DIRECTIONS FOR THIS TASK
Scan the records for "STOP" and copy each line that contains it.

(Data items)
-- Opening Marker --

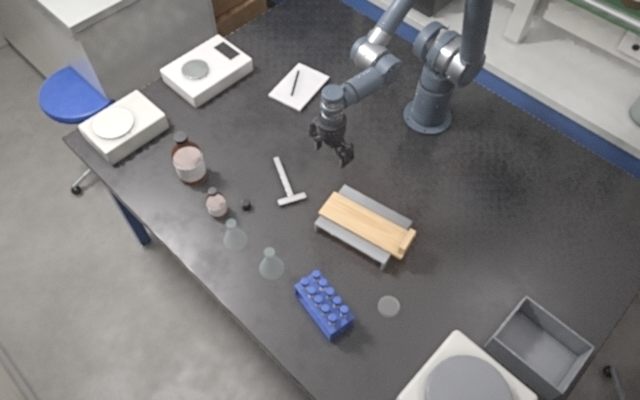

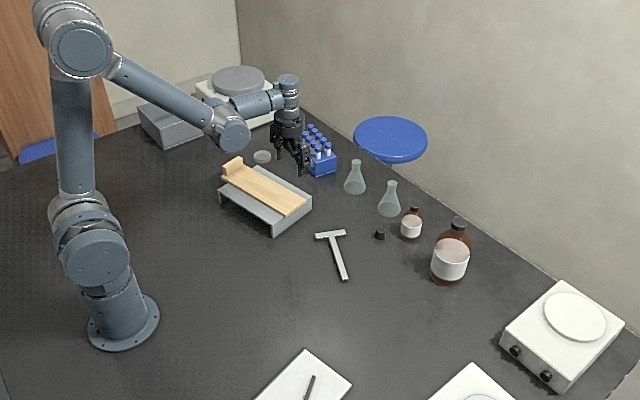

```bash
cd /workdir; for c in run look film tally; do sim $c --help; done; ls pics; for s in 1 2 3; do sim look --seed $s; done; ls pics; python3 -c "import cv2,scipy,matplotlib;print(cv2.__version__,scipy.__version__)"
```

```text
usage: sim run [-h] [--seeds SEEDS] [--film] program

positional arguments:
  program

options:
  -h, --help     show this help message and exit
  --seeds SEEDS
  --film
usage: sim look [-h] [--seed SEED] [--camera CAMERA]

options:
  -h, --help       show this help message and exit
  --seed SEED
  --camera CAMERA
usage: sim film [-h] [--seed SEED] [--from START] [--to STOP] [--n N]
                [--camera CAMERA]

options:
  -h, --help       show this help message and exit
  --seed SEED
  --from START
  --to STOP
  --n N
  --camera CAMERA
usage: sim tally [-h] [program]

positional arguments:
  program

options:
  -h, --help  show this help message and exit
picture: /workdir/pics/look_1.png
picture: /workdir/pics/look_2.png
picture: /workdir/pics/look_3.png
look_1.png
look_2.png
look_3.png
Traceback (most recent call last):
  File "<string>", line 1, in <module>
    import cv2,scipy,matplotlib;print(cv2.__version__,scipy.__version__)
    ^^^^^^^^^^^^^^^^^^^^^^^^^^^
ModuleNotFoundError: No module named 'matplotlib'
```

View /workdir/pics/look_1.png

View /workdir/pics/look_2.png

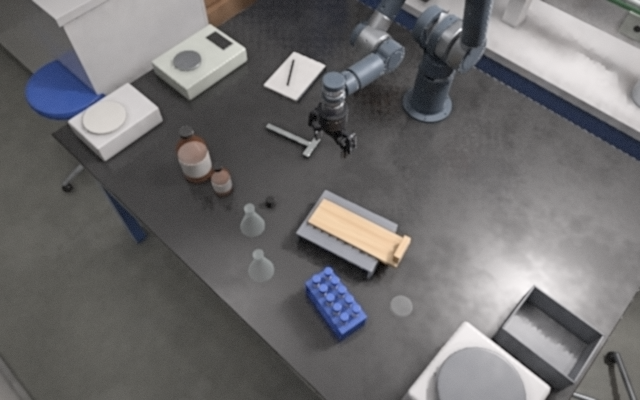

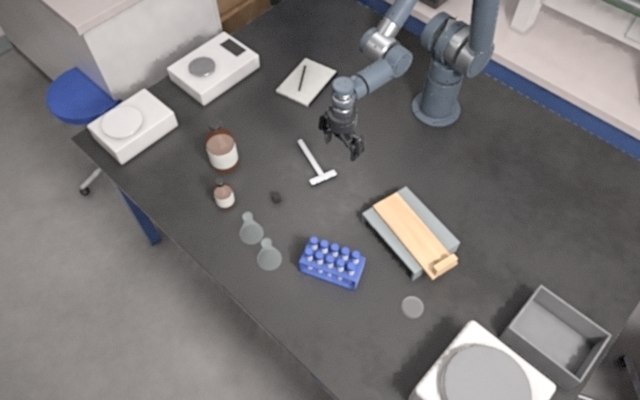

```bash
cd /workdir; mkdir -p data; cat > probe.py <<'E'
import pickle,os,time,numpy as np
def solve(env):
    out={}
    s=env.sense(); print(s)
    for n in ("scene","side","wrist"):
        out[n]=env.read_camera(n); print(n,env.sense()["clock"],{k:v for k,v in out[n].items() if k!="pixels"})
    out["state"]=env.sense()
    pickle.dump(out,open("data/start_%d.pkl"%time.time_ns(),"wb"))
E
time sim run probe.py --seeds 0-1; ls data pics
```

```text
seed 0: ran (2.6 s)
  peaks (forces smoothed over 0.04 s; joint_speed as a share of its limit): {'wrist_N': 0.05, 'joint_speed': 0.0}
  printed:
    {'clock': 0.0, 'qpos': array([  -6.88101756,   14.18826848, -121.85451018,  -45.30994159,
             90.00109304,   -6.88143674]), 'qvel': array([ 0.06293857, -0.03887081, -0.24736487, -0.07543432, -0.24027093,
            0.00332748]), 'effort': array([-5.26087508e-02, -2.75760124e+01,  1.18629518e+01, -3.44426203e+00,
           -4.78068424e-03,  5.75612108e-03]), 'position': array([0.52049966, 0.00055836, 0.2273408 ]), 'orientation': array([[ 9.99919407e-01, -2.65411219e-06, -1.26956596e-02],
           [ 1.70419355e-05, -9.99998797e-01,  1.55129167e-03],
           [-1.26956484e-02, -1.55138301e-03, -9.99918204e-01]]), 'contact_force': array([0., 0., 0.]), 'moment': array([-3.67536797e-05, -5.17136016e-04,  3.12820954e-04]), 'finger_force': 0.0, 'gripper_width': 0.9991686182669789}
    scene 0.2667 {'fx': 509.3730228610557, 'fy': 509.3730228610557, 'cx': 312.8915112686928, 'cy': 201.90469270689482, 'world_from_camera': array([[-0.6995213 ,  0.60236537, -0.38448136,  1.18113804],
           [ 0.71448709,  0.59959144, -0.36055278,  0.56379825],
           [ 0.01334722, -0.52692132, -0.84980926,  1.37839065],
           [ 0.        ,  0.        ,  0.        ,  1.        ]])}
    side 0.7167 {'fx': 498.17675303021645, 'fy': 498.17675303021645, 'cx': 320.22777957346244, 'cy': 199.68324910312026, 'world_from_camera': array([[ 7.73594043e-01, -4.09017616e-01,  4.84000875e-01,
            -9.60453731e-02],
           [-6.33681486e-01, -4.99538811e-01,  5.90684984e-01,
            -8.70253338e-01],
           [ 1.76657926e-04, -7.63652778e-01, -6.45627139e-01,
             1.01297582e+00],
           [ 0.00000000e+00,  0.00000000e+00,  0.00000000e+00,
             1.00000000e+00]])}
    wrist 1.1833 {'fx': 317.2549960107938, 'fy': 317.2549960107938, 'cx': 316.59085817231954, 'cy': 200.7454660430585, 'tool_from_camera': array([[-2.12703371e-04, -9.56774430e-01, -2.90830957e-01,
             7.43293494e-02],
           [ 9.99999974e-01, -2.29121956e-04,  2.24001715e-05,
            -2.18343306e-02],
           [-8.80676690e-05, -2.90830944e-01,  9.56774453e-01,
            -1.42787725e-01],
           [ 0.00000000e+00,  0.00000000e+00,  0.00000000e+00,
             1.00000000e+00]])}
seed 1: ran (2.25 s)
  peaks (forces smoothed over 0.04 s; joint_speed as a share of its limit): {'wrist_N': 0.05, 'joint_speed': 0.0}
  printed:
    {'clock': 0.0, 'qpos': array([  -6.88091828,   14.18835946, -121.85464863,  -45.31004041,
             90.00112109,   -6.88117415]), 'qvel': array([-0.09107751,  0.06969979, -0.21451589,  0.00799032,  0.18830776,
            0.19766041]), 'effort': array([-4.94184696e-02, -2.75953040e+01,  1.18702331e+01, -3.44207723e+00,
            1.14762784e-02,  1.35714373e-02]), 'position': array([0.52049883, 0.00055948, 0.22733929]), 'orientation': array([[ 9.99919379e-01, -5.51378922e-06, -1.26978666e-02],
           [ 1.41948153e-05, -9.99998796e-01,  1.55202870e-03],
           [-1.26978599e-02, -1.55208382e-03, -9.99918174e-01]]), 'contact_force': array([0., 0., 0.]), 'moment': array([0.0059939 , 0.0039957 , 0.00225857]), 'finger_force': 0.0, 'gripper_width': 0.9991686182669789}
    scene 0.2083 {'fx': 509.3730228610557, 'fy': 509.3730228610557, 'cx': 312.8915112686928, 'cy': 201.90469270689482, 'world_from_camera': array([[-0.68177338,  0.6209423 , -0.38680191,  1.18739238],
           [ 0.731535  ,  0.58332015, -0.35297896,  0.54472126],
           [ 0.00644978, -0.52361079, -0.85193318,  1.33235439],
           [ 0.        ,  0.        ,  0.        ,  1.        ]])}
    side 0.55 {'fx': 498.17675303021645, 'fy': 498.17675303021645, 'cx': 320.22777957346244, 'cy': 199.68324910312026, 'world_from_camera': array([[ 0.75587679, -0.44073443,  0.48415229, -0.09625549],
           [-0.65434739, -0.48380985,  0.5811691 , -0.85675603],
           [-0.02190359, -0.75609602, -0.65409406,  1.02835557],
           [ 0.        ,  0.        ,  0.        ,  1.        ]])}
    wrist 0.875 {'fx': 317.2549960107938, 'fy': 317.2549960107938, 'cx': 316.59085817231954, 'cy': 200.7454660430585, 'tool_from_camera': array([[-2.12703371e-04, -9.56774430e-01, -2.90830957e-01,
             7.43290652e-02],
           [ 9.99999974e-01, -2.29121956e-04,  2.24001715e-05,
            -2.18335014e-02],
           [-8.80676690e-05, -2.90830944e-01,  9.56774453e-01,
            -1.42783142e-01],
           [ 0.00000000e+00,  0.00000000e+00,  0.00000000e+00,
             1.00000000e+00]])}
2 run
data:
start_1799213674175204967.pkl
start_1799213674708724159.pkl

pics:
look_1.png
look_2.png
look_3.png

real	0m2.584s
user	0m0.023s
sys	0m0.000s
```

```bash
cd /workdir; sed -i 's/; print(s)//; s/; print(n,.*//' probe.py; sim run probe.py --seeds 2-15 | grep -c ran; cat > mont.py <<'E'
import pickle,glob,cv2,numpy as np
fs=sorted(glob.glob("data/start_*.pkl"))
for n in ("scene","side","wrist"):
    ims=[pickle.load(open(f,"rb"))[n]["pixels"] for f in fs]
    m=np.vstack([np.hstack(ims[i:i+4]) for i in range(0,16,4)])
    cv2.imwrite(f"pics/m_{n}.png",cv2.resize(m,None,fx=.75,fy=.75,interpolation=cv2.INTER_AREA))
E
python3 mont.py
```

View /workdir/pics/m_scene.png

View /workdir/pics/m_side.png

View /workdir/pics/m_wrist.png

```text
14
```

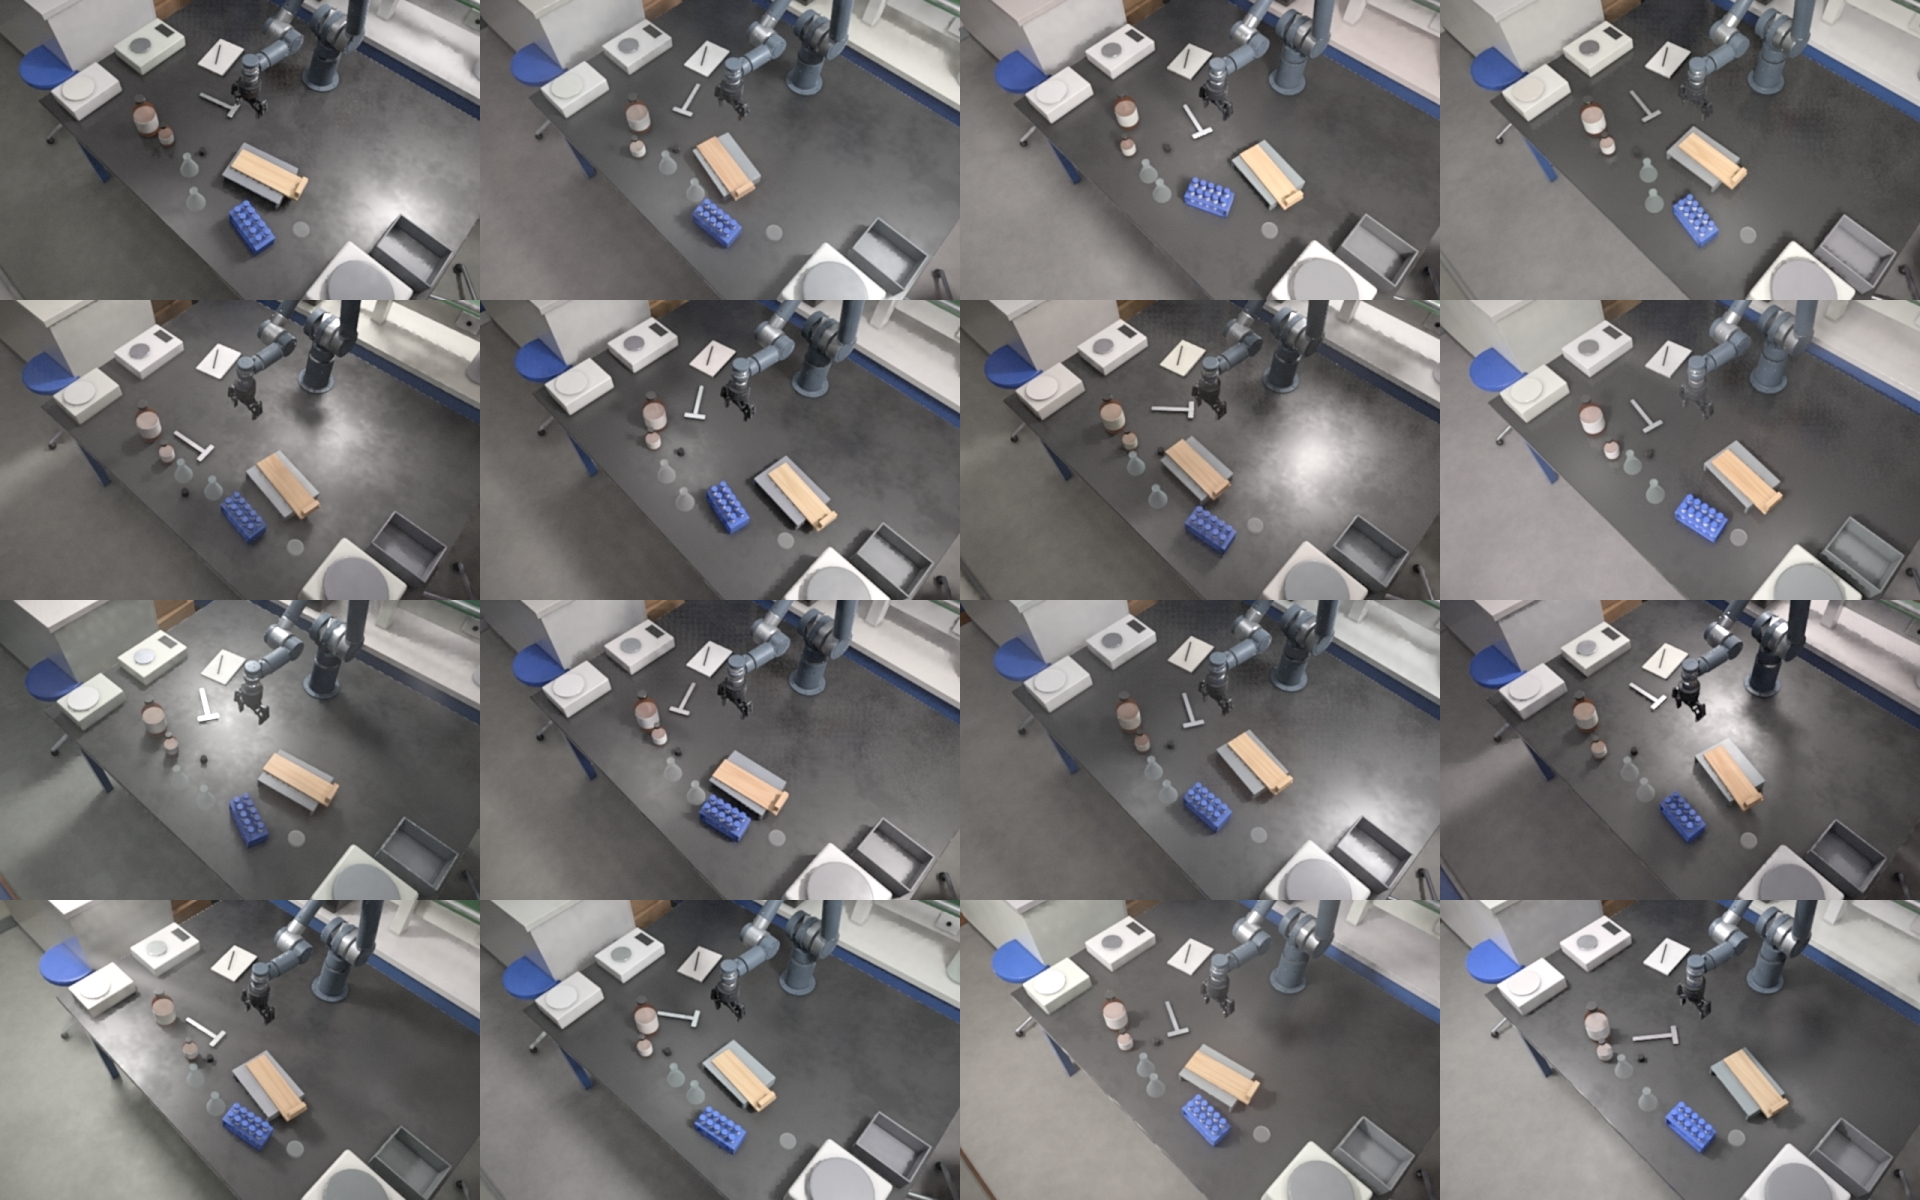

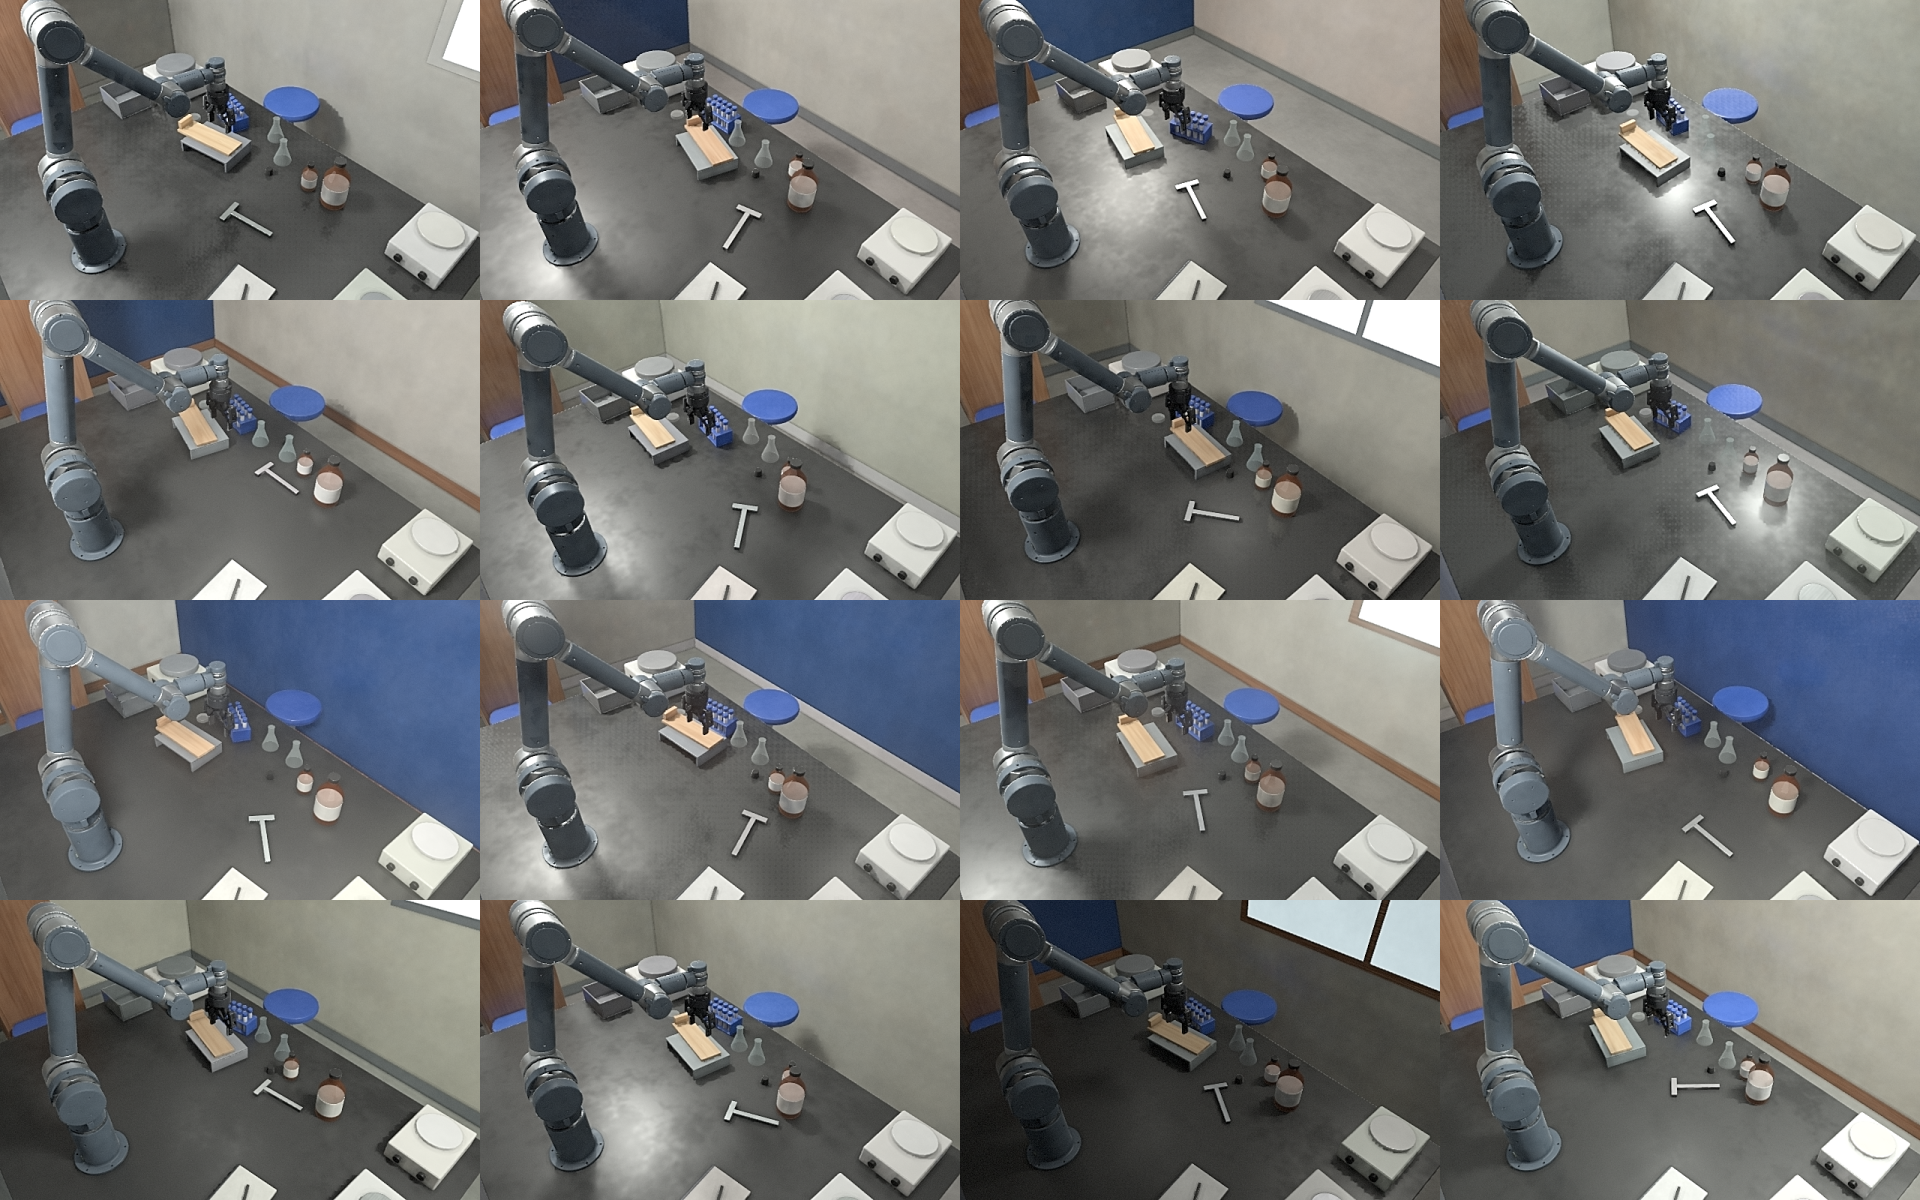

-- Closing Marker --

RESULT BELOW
usage: sim film [-h] [--seed SEED] [--from START] [--to STOP] [--n N]
  --to STOP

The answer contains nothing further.